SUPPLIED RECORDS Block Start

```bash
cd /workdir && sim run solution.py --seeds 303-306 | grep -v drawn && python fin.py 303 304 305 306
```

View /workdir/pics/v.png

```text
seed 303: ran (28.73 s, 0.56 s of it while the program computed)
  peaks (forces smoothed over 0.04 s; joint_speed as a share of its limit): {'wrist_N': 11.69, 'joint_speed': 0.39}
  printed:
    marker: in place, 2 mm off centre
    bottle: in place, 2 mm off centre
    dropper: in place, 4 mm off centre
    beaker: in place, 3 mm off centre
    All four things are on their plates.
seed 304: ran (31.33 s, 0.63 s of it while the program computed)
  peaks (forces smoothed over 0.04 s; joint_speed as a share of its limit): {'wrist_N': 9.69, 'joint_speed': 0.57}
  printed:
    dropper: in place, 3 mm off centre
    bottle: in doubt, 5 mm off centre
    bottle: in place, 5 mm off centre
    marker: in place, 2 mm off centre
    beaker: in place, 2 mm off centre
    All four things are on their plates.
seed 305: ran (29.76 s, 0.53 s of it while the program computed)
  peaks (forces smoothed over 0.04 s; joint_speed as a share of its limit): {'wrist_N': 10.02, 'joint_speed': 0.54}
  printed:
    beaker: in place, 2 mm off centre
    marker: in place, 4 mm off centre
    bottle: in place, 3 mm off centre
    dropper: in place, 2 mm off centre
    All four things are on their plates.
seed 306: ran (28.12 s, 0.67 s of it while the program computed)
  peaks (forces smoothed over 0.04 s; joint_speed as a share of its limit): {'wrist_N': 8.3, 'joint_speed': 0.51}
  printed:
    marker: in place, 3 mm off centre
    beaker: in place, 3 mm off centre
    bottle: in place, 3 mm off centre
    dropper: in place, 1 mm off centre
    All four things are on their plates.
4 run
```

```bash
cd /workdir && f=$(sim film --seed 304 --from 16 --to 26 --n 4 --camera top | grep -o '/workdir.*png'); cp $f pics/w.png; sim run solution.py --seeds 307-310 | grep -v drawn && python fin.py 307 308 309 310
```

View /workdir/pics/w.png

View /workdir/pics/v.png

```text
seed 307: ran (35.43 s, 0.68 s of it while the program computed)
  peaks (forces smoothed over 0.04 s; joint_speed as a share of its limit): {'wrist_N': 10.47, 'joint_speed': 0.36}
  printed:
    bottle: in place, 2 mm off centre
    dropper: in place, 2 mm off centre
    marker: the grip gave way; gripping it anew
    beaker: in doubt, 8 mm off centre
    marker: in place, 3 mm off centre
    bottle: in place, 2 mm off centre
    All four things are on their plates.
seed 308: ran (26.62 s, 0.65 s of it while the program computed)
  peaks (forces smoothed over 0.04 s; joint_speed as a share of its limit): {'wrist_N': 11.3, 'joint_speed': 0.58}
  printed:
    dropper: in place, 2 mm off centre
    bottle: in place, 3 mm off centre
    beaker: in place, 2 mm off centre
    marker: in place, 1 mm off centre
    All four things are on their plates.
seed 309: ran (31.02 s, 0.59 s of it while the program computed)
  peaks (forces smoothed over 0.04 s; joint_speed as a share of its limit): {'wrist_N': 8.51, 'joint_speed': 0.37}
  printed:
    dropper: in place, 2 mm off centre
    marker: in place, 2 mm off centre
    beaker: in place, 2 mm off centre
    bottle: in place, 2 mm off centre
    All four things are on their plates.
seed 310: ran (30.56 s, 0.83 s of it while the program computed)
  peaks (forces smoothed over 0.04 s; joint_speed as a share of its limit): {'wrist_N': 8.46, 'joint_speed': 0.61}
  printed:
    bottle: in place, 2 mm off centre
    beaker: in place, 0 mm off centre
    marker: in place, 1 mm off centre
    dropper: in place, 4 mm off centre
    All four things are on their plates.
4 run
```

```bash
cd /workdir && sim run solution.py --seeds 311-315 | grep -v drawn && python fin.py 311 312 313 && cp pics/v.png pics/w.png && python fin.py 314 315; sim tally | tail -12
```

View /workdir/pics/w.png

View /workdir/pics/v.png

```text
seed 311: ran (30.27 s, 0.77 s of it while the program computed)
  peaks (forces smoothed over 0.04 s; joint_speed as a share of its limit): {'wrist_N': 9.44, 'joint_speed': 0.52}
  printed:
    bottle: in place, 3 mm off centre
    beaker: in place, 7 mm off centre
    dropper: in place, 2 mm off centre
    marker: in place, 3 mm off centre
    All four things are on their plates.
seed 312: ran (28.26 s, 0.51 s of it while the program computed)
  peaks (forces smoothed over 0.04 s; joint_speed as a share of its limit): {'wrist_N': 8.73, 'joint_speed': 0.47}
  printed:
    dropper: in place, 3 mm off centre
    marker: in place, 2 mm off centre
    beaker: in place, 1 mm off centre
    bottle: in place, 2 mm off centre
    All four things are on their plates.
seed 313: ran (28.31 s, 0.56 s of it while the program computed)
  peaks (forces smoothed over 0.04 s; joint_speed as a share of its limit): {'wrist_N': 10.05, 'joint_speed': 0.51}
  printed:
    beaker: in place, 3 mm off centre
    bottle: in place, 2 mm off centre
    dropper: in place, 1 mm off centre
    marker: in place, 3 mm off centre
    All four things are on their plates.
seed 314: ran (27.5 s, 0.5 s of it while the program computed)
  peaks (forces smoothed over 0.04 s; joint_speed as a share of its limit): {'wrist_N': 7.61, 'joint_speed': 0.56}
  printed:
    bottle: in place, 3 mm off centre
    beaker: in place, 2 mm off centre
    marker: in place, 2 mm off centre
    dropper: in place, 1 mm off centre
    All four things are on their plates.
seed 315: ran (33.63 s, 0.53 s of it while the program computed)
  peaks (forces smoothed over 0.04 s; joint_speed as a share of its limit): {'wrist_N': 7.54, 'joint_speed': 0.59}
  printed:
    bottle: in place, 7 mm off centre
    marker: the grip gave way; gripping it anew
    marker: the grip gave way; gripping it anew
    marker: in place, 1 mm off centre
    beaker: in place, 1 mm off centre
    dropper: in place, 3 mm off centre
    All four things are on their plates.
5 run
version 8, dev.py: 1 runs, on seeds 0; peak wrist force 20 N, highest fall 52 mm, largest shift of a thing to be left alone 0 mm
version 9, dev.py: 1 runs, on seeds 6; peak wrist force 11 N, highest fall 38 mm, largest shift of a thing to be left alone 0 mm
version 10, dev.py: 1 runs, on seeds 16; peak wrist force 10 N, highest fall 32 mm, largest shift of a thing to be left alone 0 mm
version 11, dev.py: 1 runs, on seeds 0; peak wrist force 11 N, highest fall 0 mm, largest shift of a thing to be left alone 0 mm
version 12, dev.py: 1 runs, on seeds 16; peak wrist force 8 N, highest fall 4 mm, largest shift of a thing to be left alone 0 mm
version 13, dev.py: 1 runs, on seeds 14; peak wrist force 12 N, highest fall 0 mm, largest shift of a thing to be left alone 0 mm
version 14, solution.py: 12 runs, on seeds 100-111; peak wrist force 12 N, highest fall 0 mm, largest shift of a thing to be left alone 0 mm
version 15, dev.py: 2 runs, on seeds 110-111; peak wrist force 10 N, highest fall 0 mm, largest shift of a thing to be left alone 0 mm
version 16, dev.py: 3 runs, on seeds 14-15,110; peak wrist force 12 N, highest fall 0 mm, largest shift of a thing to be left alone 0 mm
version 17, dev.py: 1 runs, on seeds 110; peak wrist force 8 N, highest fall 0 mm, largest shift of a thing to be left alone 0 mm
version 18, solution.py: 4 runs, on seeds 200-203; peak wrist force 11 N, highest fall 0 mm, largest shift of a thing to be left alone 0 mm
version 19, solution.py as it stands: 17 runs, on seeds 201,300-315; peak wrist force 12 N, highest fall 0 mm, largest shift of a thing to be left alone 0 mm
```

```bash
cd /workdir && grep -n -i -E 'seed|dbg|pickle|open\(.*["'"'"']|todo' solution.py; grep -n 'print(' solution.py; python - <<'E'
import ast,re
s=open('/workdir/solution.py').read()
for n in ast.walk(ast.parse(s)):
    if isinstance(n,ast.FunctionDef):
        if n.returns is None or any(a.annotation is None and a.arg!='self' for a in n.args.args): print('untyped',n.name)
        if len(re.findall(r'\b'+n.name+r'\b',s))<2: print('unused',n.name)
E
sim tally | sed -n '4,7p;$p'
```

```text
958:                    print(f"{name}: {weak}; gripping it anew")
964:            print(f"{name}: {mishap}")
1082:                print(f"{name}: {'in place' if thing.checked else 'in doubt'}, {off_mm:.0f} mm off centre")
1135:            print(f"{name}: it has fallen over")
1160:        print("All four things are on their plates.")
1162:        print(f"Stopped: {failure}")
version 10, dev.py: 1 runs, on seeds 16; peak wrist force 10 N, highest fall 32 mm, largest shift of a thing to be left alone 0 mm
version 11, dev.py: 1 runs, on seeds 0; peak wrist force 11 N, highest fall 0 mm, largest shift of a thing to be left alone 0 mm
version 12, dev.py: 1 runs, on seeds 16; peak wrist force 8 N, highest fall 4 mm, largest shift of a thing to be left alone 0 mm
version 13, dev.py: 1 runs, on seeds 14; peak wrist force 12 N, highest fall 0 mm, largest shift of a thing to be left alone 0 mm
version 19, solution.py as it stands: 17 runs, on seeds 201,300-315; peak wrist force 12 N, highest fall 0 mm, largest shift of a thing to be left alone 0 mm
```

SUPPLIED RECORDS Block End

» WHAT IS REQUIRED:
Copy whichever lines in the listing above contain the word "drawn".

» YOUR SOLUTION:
cd /workdir && sim run solution.py --seeds 303-306 | grep -v drawn && python fin.py 303 304 305 306
cd /workdir && f=$(sim film --seed 304 --from 16 --to 26 --n 4 --camera top | grep -o '/workdir.*png'); cp $f pics/w.png; sim run solution.py --seeds 307-310 | grep -v drawn && python fin.py 307 308 309 310
cd /workdir && sim run solution.py --seeds 311-315 | grep -v drawn && python fin.py 311 312 313 && cp pics/v.png pics/w.png && python fin.py 314 315; sim tally | tail -12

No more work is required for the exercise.